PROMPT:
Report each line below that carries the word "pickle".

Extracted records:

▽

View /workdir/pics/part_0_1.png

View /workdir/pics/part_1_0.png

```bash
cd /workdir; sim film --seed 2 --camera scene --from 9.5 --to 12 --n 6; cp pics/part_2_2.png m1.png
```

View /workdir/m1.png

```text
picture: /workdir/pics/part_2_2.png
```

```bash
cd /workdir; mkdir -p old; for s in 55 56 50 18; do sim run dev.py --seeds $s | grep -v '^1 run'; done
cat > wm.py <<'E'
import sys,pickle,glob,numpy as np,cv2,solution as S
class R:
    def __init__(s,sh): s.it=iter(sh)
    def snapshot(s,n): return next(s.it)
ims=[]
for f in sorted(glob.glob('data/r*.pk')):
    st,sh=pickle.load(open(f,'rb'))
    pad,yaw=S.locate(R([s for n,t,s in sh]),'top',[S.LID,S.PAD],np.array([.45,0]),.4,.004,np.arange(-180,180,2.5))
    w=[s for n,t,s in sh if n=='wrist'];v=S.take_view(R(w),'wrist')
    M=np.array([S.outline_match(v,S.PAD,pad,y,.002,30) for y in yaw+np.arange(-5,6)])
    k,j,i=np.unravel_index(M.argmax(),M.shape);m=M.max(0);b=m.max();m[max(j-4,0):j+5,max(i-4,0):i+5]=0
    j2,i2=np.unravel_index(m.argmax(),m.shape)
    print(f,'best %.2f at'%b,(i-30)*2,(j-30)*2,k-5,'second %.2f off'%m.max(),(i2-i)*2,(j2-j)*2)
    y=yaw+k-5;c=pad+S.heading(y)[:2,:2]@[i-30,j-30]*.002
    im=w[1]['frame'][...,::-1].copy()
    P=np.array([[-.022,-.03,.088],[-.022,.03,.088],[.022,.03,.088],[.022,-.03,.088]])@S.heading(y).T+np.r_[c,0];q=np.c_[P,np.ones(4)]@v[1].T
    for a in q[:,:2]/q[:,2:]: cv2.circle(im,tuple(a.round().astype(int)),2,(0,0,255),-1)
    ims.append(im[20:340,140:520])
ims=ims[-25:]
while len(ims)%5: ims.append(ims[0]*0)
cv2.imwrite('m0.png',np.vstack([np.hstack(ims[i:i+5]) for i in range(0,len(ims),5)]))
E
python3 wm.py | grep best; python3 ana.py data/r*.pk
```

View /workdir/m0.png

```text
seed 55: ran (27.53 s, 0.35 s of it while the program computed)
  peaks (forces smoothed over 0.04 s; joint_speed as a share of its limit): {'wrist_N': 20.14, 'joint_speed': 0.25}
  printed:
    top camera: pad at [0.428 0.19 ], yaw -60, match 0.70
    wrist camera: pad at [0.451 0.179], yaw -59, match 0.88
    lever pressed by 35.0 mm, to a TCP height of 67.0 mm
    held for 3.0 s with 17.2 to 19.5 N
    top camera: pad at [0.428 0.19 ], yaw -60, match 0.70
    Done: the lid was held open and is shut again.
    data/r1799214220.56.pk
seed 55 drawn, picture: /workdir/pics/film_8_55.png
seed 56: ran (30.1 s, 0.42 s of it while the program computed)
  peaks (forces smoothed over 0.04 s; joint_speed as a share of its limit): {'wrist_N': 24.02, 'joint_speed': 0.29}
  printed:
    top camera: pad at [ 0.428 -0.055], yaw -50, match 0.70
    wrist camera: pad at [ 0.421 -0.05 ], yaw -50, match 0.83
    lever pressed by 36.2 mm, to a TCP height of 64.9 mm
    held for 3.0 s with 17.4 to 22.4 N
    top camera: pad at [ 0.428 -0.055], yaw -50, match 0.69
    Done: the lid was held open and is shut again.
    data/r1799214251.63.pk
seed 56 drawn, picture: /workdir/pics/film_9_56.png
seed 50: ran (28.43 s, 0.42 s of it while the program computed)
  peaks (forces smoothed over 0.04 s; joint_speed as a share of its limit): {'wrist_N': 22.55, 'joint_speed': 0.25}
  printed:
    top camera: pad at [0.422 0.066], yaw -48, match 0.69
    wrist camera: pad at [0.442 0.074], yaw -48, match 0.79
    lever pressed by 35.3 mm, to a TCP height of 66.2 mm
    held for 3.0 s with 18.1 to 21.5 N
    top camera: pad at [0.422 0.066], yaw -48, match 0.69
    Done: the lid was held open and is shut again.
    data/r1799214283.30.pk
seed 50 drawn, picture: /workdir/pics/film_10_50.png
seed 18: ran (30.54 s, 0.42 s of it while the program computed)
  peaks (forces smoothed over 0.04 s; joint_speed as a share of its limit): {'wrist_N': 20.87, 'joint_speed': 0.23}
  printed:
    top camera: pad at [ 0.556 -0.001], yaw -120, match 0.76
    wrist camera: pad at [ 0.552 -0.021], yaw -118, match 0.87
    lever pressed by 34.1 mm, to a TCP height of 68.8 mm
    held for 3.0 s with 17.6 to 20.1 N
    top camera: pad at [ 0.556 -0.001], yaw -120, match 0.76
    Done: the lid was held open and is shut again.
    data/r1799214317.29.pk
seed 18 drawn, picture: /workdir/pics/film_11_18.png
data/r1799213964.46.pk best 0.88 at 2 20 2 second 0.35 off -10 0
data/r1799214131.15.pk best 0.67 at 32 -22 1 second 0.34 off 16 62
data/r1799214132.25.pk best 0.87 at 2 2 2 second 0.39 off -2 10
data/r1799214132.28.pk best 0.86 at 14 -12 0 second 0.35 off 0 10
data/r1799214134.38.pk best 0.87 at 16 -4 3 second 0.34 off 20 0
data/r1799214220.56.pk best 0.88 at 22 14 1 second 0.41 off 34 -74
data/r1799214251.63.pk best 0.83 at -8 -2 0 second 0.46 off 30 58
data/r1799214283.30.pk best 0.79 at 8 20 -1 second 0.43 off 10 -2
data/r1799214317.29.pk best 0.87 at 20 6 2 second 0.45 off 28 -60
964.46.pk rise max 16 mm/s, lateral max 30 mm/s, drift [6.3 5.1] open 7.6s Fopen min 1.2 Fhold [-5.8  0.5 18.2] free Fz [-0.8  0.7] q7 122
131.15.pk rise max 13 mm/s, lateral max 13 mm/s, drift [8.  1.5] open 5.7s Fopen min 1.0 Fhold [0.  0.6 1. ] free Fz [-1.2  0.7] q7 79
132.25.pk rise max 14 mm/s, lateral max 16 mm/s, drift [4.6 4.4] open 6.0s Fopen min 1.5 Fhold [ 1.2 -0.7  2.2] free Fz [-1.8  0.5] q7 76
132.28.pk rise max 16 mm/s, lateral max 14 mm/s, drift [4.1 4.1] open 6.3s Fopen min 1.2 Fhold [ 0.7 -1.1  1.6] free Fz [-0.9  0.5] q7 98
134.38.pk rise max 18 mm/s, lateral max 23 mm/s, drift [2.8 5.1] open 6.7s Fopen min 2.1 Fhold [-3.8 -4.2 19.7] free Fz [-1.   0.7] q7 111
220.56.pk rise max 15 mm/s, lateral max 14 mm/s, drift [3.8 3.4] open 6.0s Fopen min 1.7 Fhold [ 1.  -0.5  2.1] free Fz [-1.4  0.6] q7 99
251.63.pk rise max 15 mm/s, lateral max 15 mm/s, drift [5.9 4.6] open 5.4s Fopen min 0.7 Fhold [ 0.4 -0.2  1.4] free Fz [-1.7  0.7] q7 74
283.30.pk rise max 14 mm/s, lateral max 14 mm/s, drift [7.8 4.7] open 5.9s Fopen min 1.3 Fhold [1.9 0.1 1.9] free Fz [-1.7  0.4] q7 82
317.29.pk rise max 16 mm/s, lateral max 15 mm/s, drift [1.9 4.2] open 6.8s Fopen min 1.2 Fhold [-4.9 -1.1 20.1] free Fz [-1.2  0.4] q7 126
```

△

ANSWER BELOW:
import sys,pickle,glob,numpy as np,cv2,solution as S
    st,sh=pickle.load(open(f,'rb'))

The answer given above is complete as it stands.